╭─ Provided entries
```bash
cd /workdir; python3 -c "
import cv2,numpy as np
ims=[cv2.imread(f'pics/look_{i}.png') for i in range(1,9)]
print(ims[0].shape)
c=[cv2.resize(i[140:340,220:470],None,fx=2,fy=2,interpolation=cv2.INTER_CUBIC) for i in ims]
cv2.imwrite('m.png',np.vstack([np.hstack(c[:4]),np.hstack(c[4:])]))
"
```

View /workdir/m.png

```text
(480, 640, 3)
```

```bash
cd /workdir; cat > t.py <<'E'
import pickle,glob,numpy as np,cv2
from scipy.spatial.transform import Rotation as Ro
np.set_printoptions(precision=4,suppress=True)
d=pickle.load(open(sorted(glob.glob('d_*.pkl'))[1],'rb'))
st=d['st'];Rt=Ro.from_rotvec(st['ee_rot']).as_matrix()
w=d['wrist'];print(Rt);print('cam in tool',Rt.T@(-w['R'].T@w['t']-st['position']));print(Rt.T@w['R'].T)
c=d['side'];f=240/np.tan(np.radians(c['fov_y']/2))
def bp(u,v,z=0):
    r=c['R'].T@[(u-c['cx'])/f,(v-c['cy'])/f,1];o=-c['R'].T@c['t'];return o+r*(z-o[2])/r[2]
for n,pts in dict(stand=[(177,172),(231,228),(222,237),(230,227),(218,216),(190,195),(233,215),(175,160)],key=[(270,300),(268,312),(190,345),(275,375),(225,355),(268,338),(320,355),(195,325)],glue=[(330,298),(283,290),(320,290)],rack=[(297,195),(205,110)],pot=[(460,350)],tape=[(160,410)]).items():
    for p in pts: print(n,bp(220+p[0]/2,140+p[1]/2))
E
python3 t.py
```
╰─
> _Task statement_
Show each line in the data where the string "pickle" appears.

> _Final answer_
import pickle,glob,numpy as np,cv2
d=pickle.load(open(sorted(glob.glob('d_*.pkl'))[1],'rb'))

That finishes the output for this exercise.